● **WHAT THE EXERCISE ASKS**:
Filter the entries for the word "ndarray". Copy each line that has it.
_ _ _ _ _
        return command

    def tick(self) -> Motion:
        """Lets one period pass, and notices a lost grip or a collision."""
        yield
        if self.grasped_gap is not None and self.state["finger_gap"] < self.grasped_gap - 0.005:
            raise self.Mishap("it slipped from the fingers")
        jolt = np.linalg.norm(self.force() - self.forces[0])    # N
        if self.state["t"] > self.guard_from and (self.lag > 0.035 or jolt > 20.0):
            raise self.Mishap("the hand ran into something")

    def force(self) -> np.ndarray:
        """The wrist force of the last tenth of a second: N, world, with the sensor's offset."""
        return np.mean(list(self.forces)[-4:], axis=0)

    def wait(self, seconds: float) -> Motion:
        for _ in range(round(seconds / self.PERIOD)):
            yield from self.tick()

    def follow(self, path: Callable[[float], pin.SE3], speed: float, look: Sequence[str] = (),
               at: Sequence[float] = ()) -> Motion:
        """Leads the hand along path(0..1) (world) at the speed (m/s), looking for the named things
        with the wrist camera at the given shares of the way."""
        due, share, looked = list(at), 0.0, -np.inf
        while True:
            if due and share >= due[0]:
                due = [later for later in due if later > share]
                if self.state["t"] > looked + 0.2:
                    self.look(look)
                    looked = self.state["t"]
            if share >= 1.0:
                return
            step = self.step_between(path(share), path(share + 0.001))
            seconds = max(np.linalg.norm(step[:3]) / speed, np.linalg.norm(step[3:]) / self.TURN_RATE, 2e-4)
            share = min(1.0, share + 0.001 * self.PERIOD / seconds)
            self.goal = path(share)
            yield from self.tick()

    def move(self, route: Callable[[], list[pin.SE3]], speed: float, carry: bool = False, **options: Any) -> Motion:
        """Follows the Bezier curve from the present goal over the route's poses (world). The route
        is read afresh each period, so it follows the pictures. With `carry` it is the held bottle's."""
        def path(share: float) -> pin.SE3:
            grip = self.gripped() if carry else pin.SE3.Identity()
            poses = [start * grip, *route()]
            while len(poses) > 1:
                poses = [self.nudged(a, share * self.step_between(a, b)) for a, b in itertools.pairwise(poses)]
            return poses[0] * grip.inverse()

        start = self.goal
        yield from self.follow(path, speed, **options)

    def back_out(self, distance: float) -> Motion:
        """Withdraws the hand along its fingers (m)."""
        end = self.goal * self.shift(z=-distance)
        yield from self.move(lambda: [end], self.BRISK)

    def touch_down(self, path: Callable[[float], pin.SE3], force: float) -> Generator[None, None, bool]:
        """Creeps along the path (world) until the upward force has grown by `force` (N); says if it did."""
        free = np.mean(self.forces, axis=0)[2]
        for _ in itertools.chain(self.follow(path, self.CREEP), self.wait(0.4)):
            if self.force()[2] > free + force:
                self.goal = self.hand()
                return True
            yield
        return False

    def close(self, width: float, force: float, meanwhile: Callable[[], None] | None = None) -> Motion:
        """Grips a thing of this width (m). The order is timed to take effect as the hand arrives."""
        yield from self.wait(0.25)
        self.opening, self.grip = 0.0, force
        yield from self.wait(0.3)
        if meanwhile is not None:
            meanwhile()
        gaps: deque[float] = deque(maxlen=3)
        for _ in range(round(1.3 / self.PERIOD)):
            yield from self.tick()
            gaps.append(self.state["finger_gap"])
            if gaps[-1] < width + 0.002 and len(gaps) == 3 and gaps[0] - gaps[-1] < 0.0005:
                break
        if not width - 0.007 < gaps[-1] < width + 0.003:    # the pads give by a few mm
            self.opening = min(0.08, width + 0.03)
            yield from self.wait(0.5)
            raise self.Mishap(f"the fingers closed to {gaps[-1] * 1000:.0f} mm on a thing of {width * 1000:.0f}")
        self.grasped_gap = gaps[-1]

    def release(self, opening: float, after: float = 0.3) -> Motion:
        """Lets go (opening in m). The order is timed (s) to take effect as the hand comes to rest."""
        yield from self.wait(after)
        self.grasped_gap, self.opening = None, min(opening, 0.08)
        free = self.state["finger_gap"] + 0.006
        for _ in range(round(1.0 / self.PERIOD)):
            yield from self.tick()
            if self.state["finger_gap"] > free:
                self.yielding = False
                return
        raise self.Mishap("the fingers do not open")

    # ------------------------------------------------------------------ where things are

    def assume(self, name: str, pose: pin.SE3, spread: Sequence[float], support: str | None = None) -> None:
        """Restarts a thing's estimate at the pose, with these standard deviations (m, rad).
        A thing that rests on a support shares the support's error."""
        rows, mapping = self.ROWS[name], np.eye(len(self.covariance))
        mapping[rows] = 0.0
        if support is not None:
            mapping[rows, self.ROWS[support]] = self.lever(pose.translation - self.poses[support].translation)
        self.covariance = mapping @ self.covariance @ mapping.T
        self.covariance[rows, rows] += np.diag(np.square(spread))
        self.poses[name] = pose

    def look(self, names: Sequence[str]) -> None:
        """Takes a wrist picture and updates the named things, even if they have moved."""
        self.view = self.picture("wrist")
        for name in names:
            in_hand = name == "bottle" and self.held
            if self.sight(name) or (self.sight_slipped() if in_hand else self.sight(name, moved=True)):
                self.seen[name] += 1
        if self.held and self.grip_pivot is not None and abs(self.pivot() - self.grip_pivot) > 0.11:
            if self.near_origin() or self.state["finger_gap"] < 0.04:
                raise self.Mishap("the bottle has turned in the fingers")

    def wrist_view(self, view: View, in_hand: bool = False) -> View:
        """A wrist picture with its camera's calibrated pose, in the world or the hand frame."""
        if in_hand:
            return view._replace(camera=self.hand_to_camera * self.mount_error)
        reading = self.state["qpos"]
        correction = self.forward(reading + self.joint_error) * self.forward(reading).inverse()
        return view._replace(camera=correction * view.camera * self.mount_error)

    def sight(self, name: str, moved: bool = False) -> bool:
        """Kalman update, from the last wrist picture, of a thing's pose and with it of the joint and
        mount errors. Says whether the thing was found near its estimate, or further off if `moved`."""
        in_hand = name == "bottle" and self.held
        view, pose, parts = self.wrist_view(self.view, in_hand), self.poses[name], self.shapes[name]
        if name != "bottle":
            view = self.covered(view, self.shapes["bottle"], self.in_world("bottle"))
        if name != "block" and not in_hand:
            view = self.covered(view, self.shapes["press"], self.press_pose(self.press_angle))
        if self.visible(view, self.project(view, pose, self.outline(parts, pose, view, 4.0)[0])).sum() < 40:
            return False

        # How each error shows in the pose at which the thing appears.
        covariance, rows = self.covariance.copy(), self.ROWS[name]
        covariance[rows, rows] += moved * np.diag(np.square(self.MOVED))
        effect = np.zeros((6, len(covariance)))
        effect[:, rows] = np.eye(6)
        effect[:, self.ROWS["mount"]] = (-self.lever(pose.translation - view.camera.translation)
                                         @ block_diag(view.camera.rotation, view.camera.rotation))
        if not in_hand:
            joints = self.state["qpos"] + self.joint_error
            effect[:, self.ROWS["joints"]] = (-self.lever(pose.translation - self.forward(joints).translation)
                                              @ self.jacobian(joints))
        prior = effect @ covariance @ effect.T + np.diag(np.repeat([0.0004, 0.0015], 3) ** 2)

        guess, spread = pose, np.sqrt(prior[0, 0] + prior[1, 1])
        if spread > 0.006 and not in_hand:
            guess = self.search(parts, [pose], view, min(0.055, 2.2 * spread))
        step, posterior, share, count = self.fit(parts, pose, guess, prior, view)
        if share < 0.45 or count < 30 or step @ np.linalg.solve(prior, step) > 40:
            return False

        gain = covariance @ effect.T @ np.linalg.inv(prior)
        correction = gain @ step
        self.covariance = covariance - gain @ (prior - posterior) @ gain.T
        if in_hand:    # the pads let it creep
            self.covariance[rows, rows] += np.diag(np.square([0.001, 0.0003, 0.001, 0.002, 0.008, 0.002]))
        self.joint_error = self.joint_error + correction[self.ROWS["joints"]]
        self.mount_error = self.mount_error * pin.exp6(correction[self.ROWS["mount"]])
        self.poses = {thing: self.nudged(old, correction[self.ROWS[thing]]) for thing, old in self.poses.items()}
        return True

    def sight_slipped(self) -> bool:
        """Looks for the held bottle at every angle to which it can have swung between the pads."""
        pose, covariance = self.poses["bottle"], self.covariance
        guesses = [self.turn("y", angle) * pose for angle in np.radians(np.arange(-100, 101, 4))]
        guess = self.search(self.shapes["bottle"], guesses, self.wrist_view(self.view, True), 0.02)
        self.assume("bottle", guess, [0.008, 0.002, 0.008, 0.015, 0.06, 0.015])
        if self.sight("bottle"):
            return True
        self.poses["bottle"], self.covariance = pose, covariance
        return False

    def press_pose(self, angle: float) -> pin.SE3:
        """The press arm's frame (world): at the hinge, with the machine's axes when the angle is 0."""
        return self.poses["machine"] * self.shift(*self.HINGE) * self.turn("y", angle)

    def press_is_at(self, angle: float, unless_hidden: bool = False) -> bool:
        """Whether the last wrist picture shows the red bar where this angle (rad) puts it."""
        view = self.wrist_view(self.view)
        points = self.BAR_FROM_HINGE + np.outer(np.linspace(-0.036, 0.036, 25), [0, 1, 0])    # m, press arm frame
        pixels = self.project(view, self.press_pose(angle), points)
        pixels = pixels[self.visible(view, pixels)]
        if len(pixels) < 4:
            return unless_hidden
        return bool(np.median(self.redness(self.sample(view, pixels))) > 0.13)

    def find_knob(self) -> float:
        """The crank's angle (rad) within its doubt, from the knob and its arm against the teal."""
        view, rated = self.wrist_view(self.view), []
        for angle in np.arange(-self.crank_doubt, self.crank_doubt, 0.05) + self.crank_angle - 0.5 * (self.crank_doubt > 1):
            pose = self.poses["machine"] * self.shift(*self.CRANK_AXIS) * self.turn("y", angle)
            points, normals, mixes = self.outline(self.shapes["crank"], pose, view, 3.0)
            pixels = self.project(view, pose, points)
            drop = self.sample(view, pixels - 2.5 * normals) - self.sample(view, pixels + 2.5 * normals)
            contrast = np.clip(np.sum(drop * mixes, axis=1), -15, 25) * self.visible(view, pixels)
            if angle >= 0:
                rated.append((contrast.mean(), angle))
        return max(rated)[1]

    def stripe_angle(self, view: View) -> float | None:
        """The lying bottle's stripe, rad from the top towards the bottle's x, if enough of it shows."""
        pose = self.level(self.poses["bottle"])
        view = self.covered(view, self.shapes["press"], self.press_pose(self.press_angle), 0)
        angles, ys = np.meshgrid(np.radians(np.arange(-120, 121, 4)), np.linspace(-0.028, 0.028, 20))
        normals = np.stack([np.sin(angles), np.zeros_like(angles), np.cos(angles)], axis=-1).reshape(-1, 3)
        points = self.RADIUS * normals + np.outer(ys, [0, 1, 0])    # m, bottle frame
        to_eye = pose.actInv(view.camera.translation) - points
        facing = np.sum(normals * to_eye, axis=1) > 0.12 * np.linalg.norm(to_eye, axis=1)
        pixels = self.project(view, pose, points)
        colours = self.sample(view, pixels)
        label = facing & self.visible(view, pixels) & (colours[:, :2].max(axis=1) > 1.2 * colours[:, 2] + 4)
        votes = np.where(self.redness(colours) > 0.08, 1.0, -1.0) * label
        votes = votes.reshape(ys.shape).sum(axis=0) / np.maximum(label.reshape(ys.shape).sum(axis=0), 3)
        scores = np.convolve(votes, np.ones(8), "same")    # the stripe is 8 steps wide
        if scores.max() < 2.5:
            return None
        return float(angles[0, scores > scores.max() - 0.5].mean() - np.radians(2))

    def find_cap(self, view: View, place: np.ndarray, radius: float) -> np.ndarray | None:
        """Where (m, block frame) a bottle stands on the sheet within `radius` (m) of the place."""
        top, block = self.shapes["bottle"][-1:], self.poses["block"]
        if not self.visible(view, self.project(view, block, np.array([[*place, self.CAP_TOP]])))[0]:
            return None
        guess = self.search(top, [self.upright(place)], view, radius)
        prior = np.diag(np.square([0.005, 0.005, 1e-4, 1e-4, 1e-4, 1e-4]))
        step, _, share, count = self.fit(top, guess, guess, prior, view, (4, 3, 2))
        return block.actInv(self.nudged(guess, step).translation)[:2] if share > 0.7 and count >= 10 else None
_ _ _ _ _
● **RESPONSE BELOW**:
    def force(self) -> np.ndarray:
    def find_cap(self, view: View, place: np.ndarray, radius: float) -> np.ndarray | None:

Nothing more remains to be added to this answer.